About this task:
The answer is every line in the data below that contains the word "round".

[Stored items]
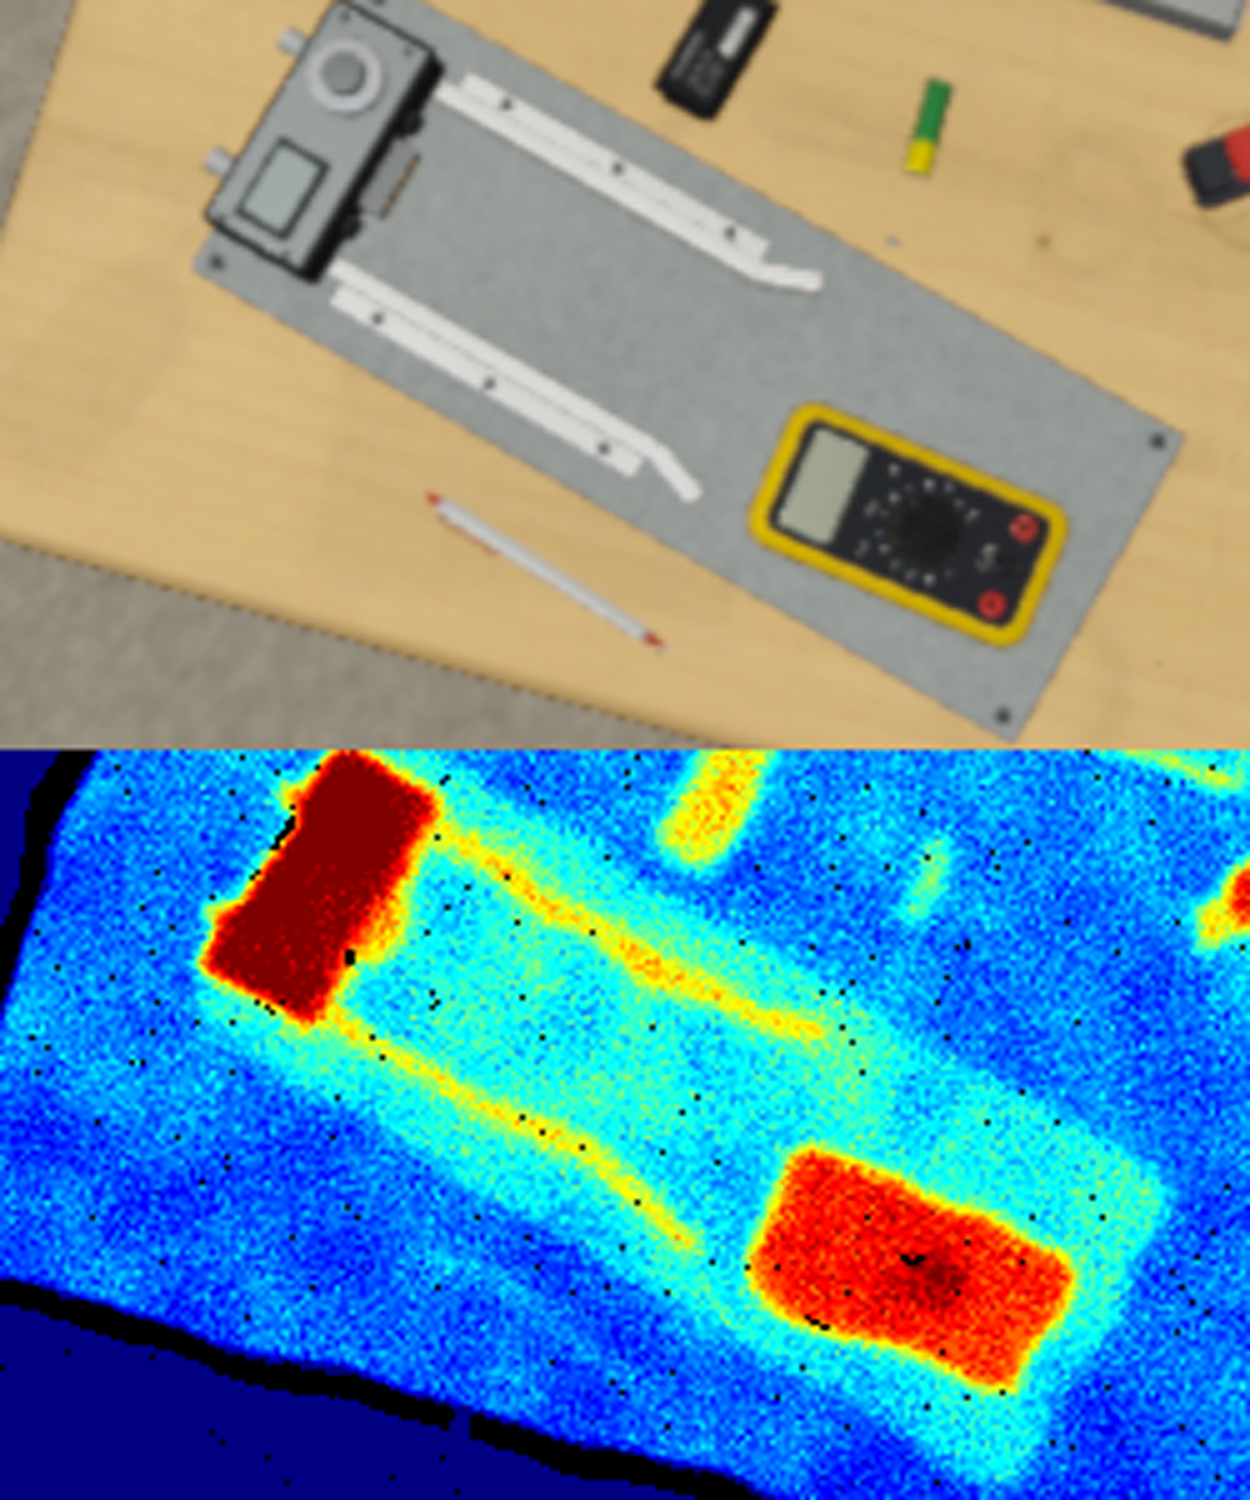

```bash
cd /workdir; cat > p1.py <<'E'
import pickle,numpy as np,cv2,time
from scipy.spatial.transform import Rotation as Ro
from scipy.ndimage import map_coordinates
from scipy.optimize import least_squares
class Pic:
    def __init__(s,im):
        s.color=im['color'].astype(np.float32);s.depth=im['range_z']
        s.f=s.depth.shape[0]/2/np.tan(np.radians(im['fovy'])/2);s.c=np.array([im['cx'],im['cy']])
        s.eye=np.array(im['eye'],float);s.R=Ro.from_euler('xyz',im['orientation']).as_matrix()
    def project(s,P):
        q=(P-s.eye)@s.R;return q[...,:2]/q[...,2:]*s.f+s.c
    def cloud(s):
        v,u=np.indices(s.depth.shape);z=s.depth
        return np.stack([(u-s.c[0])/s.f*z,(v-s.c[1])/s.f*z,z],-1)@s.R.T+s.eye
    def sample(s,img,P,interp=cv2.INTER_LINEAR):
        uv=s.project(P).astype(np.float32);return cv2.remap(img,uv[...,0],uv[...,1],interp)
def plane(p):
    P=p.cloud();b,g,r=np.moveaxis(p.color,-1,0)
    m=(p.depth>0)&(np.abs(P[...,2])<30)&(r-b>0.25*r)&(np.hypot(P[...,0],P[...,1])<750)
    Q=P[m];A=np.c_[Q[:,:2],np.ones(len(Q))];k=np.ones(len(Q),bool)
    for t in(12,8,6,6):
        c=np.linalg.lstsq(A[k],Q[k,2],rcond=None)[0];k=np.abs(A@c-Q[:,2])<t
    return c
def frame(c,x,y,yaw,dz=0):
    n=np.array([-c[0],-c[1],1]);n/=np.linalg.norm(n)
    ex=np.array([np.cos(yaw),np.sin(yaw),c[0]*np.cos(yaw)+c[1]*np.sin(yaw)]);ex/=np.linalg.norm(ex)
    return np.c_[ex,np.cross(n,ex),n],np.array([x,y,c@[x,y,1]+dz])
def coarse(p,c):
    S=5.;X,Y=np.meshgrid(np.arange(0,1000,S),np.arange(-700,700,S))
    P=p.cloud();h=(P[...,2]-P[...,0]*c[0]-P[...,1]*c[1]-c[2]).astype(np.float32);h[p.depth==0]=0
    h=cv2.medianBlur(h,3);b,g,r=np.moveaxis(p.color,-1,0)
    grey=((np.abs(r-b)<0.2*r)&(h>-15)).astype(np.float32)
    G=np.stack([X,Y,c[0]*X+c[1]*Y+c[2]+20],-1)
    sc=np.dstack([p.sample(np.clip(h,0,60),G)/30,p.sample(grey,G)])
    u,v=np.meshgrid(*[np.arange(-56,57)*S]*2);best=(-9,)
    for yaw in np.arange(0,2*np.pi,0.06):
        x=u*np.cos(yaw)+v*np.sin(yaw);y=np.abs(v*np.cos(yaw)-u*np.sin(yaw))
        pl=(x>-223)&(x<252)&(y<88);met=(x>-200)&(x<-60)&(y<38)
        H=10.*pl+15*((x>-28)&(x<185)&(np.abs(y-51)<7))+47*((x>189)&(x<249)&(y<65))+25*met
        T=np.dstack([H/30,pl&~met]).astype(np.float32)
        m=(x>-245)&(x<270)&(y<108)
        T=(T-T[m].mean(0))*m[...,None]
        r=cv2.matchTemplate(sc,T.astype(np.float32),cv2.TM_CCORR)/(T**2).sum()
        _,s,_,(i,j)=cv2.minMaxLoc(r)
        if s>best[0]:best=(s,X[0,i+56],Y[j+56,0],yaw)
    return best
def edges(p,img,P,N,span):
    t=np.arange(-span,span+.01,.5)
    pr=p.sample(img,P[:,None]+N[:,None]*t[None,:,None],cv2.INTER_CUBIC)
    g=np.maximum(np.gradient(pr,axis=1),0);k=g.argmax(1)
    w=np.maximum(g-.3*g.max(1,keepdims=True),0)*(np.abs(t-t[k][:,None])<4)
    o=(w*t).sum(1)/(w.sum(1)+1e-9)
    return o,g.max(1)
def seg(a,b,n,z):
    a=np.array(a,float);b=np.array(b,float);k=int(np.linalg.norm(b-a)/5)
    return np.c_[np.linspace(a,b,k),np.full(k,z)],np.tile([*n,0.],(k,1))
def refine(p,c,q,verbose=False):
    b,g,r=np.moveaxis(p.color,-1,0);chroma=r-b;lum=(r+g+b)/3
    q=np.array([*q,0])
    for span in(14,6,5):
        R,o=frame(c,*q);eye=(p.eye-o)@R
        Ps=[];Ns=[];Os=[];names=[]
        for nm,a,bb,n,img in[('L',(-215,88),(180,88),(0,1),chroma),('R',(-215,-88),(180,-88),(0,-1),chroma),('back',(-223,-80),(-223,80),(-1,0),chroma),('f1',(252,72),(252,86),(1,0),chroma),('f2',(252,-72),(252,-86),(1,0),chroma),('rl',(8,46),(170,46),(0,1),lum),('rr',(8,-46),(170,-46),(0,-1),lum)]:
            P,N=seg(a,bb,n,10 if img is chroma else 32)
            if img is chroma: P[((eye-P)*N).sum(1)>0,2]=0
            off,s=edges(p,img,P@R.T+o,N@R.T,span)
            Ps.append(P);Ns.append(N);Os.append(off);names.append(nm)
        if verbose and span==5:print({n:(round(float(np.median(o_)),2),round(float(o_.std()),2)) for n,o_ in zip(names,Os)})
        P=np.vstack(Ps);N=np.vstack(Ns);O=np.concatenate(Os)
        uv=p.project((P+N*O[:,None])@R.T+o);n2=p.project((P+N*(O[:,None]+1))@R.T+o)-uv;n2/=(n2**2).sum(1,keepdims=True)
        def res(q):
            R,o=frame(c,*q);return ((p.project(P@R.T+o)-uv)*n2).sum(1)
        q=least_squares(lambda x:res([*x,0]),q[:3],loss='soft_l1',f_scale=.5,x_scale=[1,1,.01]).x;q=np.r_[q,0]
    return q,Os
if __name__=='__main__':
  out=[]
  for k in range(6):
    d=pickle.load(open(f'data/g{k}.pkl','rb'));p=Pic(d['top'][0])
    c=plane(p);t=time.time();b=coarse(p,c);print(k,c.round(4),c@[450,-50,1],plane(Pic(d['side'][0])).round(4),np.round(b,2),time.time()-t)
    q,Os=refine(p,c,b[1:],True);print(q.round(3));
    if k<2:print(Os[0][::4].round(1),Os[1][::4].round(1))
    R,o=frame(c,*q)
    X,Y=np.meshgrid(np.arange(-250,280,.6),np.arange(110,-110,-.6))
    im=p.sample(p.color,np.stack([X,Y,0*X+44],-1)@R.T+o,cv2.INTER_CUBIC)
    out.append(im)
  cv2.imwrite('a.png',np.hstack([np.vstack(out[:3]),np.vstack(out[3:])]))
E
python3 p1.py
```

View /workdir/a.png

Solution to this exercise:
        if verbose and span==5:print({n:(round(float(np.median(o_)),2),round(float(o_.std()),2)) for n,o_ in zip(names,Os)})
    c=plane(p);t=time.time();b=coarse(p,c);print(k,c.round(4),c@[450,-50,1],plane(Pic(d['side'][0])).round(4),np.round(b,2),time.time()-t)
    q,Os=refine(p,c,b[1:],True);print(q.round(3));
    if k<2:print(Os[0][::4].round(1),Os[1][::4].round(1))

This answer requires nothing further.